The Milf's Dragon-Chapter 137. Gornak, The Lich
The call came as they were preparing to leave Drak’thar.
Owen had been in the Hatchery, watching the first light of new eggs form in their nests, when Leah’s roar tore through the dimensional pocket. He found her in the courtyard with her claws digging trenches into stone.
"It’s Sael," she said. Her voice was barely controlled. "The beastfolk continent. There’s a demon general. He’s been there for weeks. While we were in the dungeon, while we were hunting Malachar, while we were doing everything except watching our own lands."

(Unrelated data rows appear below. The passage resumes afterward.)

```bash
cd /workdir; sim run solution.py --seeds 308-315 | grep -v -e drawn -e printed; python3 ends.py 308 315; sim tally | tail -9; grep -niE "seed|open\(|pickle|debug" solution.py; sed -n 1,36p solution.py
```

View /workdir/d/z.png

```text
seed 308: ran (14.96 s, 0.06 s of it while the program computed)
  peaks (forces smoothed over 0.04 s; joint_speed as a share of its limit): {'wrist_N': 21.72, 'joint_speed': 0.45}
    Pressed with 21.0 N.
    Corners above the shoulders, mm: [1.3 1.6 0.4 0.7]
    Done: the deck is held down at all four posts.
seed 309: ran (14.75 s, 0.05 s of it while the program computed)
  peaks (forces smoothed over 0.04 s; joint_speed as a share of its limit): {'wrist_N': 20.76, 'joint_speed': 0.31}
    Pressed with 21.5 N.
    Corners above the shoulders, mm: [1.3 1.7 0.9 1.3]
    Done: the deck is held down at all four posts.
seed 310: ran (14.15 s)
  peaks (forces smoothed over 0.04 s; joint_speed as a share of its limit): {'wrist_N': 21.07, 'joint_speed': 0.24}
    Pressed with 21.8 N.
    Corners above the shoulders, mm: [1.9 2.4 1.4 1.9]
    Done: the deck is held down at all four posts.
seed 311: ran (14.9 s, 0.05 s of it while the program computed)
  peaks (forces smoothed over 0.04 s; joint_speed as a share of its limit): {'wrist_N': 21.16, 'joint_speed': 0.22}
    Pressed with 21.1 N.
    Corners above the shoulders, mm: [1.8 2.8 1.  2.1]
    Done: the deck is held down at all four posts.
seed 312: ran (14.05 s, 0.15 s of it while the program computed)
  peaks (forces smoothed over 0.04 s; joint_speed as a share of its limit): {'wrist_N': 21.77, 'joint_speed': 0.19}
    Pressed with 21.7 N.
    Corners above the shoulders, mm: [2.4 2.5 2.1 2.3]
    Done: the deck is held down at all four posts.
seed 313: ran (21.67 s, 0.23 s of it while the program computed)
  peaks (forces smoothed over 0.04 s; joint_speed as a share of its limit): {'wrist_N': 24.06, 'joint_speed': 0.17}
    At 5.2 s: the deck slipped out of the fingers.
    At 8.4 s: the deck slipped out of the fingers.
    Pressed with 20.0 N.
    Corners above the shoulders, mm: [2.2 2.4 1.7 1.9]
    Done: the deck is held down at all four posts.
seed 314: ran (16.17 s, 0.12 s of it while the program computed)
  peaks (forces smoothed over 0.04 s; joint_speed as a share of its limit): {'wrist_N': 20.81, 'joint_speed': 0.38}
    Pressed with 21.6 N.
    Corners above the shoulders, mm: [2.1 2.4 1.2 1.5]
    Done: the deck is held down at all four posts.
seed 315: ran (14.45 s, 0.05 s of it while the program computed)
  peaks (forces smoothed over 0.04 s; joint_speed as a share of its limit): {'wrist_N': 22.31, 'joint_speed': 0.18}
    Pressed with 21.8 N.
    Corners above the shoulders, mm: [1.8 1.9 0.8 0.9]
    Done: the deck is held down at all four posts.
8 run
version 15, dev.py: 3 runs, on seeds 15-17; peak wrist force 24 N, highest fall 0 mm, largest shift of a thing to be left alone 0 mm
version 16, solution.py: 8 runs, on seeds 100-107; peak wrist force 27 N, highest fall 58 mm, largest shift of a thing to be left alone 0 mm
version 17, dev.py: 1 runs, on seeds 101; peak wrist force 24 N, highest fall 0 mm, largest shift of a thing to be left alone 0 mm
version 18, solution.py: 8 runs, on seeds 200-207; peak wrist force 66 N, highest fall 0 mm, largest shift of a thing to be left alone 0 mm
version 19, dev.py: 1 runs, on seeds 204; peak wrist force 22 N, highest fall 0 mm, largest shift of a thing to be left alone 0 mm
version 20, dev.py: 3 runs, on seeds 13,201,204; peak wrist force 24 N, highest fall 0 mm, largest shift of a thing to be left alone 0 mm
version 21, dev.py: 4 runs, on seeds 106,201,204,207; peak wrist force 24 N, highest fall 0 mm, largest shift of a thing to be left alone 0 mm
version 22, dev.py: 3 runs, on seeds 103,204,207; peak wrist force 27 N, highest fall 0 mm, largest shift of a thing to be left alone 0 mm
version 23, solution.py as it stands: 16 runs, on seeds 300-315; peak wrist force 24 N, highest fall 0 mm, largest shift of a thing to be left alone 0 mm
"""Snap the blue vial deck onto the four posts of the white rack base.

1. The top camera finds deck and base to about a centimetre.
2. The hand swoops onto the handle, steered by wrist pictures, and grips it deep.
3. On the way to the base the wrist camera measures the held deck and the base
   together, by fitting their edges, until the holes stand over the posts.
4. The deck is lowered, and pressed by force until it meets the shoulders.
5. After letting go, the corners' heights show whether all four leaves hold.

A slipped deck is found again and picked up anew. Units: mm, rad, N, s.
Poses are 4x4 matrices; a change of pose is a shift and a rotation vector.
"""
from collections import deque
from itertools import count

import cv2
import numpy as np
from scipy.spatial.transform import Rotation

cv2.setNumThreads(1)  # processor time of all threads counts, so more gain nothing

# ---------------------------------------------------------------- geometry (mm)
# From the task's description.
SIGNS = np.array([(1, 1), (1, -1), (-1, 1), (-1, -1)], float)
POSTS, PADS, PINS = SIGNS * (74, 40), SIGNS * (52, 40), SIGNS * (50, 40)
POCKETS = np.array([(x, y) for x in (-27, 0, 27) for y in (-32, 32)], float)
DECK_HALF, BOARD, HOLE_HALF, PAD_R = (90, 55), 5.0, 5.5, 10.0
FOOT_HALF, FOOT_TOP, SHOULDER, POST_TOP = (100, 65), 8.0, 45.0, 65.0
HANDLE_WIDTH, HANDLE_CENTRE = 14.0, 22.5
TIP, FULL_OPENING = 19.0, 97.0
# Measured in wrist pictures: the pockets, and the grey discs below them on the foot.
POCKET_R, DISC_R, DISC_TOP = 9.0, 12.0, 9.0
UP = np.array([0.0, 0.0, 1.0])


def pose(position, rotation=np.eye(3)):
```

Owen’s blood went cold. "What!?"
"The Pride-Mother has been holding him off. The other clans too. But they’re losing. They’ve been losing since we left." Her amber eyes met his. "We have to go back. Now."
---
They flew without stopping.
Owen pushed his juvenile form harder than he’d ever pushed it, his wings beating against the air barrier, his mana reserves draining faster than they could recover. Behind him, Leah clung to his scales, her face turned toward the horizon where smoke was already visible.
The Auric Savanna was burning.
They had crossed into beastfolk airspace at dusk, expecting to see the usual scatter of village lights, the distant fires of hunting camps, the warm glow of a continent at peace. Instead, they saw a wound. Fires stretched from the central plains to the eastern mountains. The capital was dark. The Pride-Mother’s territory was a scar of ash and ember.
"We ...should have stayed," Owen said. His voice was raw. "After Azmireth. After the second dungeon. I should have stayed and made sure there weren’t more of them."
"There were always going to be more." Leah’s voice was steady, but her claws were digging into his scales. "You couldn’t have known. None of us could."
"I could....I could... have looked. could... have searched some more...Instead, I left. I took you with me to chase fragments while your people were dying."
"You didn’t take me. I chose to go." She leaned forward, her breath warm against his neck. "And I’d choose it again. The fragments matter. Drak’thar matters. What we’re building matters. My mother understood that. She was the one who told us to go."
"And now she’s fighting alone."
"She’s not alone." Leah’s voice hardened. "She’s Pride-Mother. She’s been fighting her whole life with the pack. She doesn’t break."
The fires grew closer.
--- 𝕗𝚛𝚎𝚎𝐰𝗲𝗯𝗻𝚘𝚟𝚎𝗹.𝕔𝐨𝕞
The Auric Savanna was burning.
They crossed into beastfolk airspace at dawn, expecting to see the usual scatter of village lights, the distant fires of hunting camps. Instead, they saw a wound. Fires stretched from the central plains to the eastern mountains. The capital was dark. The Pride-Mother’s territory was a scar of ash and ember.
And there, where Vashari had stood, was something else.
A fortress of black bone rose from the ruins, its walls pulsing with sickly purple light. Skeletons moved along its parapets—beastfolk skeletons, dwarf skeletons, the remains of everything the demon had killed and raised. The air stank of death and corruption.
"That’s... new" Leah breathed.
"Necromancy!" Owen said. He could feel the demon now, a presence like cold water seeping into his mana sense, spreading, consuming.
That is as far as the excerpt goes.